Ah, Stephen Morrissey, deeply-flawed genius...
What's the big deal? Well, besides the obvious NME-style 'achingly beautiful cathedrals of sound' etc., etc. he produced along with Johnny Marr, there's the very specific appeal of Morrissey's lyrics. They were unconventially intelligent for the time, incredibly black-humoured, bitingly witty and extremely passionate - and they distilled a strong sense of what it's like to feel uncomfortable in one's environment, in one's own skin. This obviously struck a pretty deep chord with those of us who, for whatever reason, found adolescence and young adulthood difficult or threatening. There was also the strong appeal of being part of a sort of outsider gang, with its own arcane language and cultural references (all defiantly but self-deprecatingly 'British').
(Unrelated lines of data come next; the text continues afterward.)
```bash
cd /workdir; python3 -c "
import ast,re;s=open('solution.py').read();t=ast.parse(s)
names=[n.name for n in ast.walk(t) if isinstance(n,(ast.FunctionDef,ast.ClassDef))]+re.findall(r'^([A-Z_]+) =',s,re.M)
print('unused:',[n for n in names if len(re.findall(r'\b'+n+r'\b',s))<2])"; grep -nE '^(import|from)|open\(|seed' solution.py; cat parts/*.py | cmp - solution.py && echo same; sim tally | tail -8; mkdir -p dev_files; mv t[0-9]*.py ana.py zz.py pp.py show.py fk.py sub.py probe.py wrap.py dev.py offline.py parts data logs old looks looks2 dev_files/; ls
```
The 'gay thing' has been extensively probed and analysed; it was extremely evident in Morrissey's Smiths lyrics (in a shifty, implicit manner which both appealled and tantalised) and became more pronounced in his subsequent solo work. 'Gay' is the wrong word: Morrissey's stuff is more homoerotic, at times merely homosocial. He's attracted to archetypically straight men, straight vaguely 'dangerous' men - teds, skinheads, bikers, 'ordinary boys' - and that, in some ways, is the whole tragedy of Morrissey. He appears attracted to men who project a violent (often stereotypically 'working class') glamour and simultaneously wants to be physically intimate with them but also to 'belong'. One suspects also that if any of his skinhead 'companions' actually did respond to him sexually, they'd become less desirable in his eyes. Morrissey himself, I think, projects an image which appeals, particularly, to men who are attracted to the company of men (and, especially, gangs of men) but wouldn't even begin to articulate this as 'gay'.
I've seen Morrissey live on three occasions. Each time, I counted around forty separate stage invasions (not including the inevitable 'scrum' at the end); of these, perhaps two or three each time were women. The atmosphere on each occasion was heady with testosterone, the 'butch', rather threatening appearance of many of his fans and the football-type chants made the whole experience surreal - but extremely sexy.
Why doesn't he 'come out'? Because to do so would destroy some fragile mystique ('mystique' isn't the right word, but it's the nearest I can come up with) in his music and his public persona. Also, as a(n almost certainly) gay man who's attracted to straight men, he taps into the whole Men Who Have Sex With Men (but don't identify as homosexual and would punch you for asking) thing - 'coming out' would alienate a large part of his fanbase and, perhaps more importantly to Morrissey, jeopardise his chances of ever getting off with another skinhead pipe-fitter...
That's some of it, I guess, Margin. As a phenomenon, it's not exclusively male, homoerotic or British, but those are the elements which pulled (and still pull) most strongly at me, personally.